La commune de Marigot, dans le département du Sud-Est, fait face à une menace croissante des groupes armés. Des incursions régulières sèment la terreur dans les localités rurales, plongeant la population dans une peur constante. Les habitants appellent les autorités policières et gouvernementales à agir d’urgence afin de contenir l’expansion de ces réseaux criminels.
Dans la nuit du lundi 16 au mardi 17 mars, une attaque attribuée à des groupes armés venus de Kenscoff a visé la localité de Plantiyon, située entre les sections de Grand-Rivière et Macary. Des tirs nourris ont été entendus et une quinzaine de bœufs ont été emportés, selon Me Gethène Poustin, qui dénonce le laxisme des autorités départementales.
Fin janvier, au moins sept personnes avaient été tuées et quatre autres blessées par balles lors d’une attaque armée survenue à Tèt Ka Jak, section communale de Macary. L’assaut avait également entraîné l’incendie de plusieurs maisons ainsi que le vol et la destruction de motocyclettes.

Sous couvert de l’anonymat, un citoyen a confié que les groupes armés menacent de prendre le contrôle du port de Marigot, devenu un site portuaire stratégique pour l’économie du Sud-Est.
Cet embarcadère sert quotidiennement de point d’embarquement et de débarquement pour les commerçants et entrepreneurs se rendant à la frontière haïtiano-dominicaine, notamment à Anse-à-Pitres et Pedernales, ce qui en fait une cible pour les assaillants.

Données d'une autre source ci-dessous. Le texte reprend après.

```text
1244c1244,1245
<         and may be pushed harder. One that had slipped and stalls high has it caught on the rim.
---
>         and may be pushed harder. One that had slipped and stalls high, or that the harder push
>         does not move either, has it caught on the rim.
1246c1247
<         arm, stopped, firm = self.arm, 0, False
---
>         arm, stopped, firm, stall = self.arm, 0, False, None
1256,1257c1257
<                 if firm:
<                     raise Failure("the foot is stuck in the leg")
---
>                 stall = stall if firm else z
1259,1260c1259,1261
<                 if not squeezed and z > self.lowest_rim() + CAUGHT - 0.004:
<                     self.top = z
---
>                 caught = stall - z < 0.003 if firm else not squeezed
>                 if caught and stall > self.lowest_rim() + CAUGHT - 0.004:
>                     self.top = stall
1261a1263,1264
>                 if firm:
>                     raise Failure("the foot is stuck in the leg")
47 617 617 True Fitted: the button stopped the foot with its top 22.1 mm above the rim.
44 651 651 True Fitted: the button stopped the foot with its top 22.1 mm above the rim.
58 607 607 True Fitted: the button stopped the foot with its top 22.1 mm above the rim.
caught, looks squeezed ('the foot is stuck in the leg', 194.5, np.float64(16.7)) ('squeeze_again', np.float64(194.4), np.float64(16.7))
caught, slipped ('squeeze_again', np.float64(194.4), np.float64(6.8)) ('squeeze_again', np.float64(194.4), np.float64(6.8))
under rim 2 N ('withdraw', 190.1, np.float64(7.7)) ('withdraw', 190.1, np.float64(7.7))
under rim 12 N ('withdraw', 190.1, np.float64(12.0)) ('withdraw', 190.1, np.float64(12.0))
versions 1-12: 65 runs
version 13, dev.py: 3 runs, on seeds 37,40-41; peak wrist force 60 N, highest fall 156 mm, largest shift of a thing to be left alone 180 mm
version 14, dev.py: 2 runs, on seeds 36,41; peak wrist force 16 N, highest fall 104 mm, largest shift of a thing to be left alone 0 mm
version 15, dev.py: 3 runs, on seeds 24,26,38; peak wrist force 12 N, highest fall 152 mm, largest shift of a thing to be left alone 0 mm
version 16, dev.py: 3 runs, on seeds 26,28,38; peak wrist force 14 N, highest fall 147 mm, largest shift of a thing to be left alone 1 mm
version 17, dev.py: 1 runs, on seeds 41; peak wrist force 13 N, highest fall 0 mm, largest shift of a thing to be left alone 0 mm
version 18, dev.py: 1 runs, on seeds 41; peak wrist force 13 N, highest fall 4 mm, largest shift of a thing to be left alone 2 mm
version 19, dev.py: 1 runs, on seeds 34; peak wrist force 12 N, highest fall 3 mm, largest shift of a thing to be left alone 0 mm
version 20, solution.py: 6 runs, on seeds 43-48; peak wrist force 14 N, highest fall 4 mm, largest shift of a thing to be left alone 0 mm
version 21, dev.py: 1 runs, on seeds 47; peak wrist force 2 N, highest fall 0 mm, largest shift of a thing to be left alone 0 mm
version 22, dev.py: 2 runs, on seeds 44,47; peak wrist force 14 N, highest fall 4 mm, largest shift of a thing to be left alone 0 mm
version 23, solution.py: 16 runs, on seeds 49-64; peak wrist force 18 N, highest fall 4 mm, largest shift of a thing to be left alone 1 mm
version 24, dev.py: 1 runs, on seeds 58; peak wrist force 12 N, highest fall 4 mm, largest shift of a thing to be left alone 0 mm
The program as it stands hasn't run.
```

Une source sécuritaire indique que l’installation portuaire serait également utilisée pour approvisionner en munitions des groupes armés opérant dans les communes de Léogâne et Gressier, accentuant l’inquiétude des habitants. La commune ne dispose que d’une quinzaine de policiers pour assurer la sécurité, exposant la population à des risques croissants.
Parallèlement, la présence de figures suspectes au centre-ville de Marigot illustre un danger imminent pour la commune, connue pour sa production de bananes et ses activités de pêche.
Les citoyens lancent un appel pressant au directeur général de la Police nationale, Vladimir Paraison, ainsi qu’aux autorités communales et départementales, afin de prévenir l’extension des gangs, réputés pour leurs velléités d’expansion territoriale.
Il est à noter que les deux véhicules blindés déployés à Jacmel ne sont pas visibles dans les rues de Marigot. Les résidents exhortent les autorités policières du Sud-Est à renforcer la sécurité, alors que la commune est considérée comme un centre côtier dynamique au fort potentiel touristique.